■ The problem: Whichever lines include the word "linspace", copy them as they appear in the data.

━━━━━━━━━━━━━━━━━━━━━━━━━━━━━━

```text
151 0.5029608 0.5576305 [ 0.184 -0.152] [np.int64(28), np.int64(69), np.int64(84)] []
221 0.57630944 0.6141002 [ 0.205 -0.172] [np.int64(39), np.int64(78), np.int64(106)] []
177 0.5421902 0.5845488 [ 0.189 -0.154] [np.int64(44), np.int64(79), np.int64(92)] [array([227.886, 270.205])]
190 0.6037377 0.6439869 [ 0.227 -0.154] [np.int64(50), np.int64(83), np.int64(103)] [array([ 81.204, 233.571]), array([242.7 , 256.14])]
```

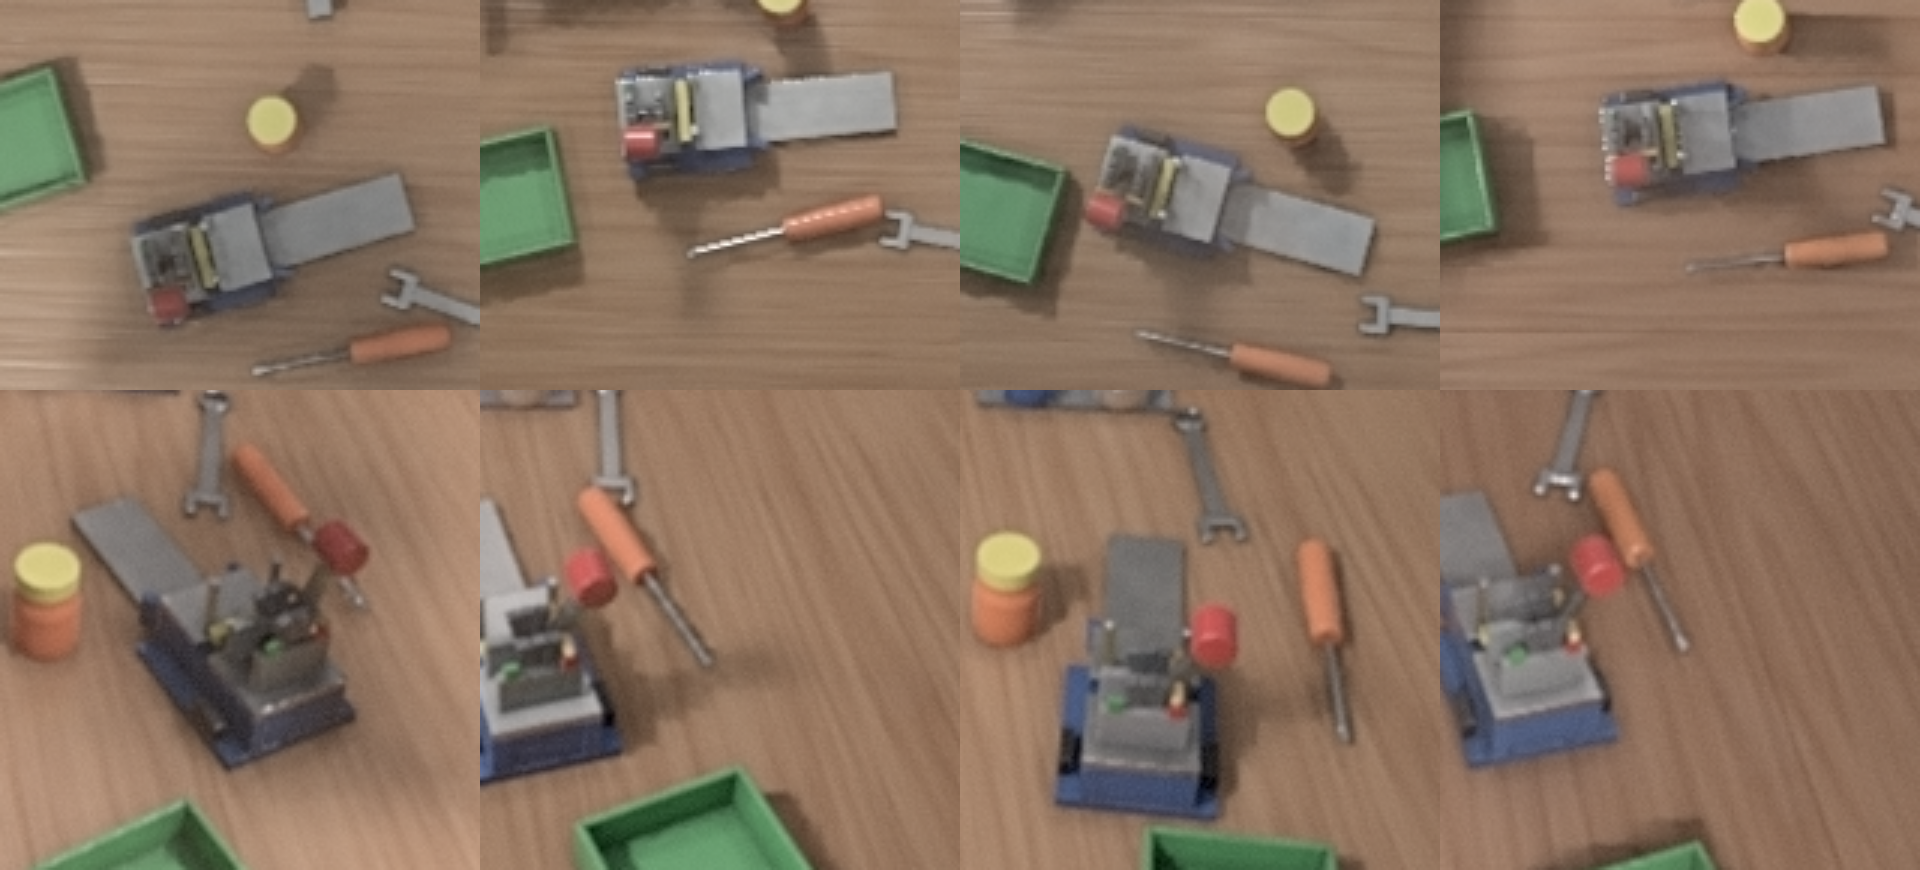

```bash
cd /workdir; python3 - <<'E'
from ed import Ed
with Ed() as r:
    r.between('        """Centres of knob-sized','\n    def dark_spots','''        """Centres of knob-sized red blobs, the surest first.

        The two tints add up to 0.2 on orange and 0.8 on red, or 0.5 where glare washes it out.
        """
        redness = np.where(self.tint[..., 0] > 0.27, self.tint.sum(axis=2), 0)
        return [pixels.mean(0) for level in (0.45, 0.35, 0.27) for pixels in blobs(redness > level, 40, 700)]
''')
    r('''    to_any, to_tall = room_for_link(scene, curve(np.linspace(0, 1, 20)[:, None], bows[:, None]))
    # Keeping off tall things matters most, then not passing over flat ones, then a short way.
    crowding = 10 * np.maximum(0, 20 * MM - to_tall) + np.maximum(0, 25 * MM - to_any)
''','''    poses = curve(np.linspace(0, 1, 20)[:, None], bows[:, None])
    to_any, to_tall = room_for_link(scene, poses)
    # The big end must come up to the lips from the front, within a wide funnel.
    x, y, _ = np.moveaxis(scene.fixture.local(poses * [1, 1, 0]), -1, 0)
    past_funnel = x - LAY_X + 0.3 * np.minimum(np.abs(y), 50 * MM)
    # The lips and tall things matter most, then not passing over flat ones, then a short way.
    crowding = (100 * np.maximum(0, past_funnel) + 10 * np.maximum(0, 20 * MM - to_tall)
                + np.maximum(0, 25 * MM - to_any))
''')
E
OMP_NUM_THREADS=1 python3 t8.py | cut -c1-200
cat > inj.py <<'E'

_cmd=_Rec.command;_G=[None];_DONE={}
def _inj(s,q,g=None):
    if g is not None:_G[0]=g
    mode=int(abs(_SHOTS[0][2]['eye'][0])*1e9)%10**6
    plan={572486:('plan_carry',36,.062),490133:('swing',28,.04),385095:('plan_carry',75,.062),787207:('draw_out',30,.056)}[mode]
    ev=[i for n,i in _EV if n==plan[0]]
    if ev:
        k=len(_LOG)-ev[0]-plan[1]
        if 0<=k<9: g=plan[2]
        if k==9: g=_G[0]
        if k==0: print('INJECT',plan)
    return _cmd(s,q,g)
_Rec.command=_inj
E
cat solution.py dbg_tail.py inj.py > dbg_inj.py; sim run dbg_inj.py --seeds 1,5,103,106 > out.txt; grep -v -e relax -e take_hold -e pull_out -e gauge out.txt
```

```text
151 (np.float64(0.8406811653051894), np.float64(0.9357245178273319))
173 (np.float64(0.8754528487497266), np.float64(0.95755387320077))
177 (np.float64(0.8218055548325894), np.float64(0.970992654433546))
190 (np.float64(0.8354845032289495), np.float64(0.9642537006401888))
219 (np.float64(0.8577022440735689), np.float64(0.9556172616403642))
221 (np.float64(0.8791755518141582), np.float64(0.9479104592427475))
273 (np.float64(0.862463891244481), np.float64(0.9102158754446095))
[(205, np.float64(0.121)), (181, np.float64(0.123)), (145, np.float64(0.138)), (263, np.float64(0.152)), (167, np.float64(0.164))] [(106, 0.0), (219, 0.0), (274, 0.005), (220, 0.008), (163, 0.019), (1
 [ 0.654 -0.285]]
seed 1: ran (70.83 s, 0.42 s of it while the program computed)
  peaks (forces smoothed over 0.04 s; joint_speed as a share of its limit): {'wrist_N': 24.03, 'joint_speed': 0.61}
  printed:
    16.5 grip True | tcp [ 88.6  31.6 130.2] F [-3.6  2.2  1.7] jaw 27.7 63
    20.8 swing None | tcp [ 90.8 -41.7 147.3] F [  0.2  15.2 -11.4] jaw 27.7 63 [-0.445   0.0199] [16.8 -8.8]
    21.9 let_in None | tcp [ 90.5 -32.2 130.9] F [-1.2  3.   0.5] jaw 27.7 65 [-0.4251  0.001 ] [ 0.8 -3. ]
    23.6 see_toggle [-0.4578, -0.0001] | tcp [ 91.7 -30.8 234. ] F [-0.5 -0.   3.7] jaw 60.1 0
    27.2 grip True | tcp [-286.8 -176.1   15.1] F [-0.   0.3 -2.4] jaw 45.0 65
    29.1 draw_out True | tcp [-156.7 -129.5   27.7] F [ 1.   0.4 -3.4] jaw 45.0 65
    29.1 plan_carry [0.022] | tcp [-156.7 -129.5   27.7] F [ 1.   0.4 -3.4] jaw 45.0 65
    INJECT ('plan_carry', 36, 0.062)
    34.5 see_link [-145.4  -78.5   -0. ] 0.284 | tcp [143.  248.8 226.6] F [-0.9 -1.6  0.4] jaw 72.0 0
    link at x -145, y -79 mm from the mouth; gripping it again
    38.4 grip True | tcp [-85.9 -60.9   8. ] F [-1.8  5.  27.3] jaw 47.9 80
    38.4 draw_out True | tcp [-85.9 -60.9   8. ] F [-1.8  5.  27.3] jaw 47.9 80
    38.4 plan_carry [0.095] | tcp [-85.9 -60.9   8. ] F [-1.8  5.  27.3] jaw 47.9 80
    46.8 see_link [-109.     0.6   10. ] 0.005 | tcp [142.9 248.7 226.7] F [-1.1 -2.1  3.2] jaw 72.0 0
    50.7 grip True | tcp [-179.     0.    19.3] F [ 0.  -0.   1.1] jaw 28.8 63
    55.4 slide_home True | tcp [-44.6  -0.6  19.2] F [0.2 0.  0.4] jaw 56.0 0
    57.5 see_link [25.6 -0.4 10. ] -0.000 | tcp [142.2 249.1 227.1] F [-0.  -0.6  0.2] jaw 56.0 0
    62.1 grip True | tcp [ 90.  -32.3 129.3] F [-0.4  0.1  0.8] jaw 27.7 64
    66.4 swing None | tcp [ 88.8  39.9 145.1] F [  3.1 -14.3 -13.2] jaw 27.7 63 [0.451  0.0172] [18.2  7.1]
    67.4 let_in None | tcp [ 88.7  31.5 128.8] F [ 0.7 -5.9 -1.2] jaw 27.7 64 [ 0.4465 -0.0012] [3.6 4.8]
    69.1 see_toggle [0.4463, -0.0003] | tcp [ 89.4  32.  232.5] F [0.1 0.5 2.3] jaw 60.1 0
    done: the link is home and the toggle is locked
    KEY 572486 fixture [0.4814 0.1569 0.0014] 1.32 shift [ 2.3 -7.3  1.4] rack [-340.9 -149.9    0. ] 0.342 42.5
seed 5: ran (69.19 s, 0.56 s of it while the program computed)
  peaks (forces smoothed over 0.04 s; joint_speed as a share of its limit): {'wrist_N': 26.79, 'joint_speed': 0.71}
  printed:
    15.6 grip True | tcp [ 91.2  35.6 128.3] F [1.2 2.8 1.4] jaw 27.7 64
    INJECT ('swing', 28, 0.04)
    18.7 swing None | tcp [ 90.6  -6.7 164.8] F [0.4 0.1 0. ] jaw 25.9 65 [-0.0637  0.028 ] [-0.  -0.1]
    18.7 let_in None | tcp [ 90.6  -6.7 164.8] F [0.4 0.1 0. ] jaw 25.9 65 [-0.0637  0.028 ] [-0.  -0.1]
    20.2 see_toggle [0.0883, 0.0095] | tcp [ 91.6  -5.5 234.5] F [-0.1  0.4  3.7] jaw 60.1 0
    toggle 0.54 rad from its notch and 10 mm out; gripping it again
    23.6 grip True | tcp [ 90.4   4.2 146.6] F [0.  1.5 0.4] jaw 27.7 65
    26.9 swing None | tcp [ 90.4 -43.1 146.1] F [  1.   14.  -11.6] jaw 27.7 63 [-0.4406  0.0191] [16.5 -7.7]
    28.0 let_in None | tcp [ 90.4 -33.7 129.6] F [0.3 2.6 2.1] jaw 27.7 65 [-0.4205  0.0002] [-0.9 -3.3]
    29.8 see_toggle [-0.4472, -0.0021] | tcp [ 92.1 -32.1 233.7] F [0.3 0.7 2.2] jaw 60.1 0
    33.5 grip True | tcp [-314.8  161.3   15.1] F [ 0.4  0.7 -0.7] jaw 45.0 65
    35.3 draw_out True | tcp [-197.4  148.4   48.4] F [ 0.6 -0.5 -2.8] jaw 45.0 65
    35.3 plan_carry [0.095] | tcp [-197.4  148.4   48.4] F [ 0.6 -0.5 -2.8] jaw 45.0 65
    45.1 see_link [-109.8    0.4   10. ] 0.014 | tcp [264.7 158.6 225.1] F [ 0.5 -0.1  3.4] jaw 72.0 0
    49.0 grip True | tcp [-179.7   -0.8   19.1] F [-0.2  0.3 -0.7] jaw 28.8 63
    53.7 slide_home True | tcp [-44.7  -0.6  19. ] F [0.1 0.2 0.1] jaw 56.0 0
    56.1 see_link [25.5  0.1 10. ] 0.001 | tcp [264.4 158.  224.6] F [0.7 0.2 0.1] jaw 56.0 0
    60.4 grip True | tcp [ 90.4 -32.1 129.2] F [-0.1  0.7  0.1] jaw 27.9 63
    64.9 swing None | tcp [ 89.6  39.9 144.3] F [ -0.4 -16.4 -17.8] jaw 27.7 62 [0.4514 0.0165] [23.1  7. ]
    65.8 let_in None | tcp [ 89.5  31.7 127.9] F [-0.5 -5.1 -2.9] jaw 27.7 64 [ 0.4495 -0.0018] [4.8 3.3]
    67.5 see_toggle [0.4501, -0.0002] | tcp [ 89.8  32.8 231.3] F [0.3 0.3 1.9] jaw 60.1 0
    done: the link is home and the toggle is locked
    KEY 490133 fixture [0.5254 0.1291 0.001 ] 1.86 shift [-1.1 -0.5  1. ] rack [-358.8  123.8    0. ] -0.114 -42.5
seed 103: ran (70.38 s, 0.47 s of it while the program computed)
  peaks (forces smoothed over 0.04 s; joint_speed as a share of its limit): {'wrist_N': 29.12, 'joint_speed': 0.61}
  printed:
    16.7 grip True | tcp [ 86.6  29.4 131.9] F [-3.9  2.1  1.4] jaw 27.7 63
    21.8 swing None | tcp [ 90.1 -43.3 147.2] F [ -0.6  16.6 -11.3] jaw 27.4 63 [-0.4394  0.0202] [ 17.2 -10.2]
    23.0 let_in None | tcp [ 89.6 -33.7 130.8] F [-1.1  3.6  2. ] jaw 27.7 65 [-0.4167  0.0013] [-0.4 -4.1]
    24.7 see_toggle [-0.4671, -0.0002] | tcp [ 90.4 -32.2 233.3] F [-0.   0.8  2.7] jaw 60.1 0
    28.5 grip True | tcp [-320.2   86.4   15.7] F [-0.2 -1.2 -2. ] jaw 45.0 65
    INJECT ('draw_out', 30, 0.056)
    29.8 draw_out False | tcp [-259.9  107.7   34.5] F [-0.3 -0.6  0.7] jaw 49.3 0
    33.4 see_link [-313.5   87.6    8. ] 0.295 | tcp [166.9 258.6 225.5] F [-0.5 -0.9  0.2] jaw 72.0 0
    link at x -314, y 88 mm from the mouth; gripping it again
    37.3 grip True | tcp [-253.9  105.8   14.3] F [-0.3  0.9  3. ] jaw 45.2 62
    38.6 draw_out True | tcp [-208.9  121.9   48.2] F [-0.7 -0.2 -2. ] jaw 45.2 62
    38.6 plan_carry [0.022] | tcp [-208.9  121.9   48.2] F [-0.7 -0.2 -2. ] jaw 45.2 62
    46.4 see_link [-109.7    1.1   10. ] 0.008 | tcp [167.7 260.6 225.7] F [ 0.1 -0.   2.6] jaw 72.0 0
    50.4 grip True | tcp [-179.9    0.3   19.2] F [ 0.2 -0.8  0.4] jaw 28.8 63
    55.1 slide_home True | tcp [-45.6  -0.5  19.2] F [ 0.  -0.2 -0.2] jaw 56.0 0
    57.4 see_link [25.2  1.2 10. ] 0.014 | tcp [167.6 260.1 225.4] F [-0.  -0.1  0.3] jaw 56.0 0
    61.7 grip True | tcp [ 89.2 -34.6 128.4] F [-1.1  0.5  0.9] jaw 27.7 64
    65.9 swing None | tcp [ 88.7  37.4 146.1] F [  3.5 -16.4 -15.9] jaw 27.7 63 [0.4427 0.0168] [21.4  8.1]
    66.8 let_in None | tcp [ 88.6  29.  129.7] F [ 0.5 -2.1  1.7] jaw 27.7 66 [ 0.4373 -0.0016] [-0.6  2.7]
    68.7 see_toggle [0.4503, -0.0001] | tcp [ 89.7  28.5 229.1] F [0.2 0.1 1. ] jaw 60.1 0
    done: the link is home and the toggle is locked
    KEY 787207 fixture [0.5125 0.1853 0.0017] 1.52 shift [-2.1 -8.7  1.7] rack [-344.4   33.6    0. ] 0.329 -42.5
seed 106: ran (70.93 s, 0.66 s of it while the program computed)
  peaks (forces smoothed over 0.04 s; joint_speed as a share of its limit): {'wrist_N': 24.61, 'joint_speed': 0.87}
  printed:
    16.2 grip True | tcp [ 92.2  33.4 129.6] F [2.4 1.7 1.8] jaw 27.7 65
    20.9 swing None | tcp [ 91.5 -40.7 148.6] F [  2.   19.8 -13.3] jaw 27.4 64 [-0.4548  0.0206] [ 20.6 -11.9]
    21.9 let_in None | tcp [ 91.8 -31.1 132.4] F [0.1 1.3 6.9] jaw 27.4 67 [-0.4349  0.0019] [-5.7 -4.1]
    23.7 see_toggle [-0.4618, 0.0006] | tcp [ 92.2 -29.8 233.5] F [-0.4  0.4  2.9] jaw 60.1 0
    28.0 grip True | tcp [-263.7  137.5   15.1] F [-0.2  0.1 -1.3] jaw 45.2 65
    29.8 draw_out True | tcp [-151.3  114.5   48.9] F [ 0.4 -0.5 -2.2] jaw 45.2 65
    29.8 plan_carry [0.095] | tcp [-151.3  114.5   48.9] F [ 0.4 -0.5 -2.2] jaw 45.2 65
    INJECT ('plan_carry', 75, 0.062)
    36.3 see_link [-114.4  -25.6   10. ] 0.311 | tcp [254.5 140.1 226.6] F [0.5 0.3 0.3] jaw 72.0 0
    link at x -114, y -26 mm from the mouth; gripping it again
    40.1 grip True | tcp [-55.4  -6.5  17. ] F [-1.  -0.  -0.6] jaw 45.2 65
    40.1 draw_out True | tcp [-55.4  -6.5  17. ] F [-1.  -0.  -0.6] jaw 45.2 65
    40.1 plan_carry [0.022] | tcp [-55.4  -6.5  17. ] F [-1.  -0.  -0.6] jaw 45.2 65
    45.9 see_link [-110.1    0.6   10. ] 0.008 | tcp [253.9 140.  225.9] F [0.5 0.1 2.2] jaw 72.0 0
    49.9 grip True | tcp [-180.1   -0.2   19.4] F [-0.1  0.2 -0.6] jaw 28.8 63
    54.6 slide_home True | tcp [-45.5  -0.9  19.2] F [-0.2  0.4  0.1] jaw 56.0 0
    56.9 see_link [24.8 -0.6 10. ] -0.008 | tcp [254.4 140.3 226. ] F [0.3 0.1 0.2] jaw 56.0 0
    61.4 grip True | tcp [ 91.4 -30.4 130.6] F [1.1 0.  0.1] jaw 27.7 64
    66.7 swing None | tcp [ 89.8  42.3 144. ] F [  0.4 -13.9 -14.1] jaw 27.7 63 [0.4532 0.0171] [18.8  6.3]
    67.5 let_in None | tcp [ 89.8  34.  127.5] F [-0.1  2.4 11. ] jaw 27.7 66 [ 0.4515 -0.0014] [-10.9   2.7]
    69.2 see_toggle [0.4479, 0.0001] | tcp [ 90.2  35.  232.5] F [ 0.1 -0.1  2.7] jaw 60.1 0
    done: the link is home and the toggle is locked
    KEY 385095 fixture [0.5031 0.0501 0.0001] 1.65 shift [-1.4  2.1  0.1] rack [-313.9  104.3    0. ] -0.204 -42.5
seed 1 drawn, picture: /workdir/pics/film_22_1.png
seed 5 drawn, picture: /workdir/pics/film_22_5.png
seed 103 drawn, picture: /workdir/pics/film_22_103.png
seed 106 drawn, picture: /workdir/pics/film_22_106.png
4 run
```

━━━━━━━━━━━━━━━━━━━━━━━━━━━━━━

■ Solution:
    r('''    to_any, to_tall = room_for_link(scene, curve(np.linspace(0, 1, 20)[:, None], bows[:, None]))
''','''    poses = curve(np.linspace(0, 1, 20)[:, None], bows[:, None])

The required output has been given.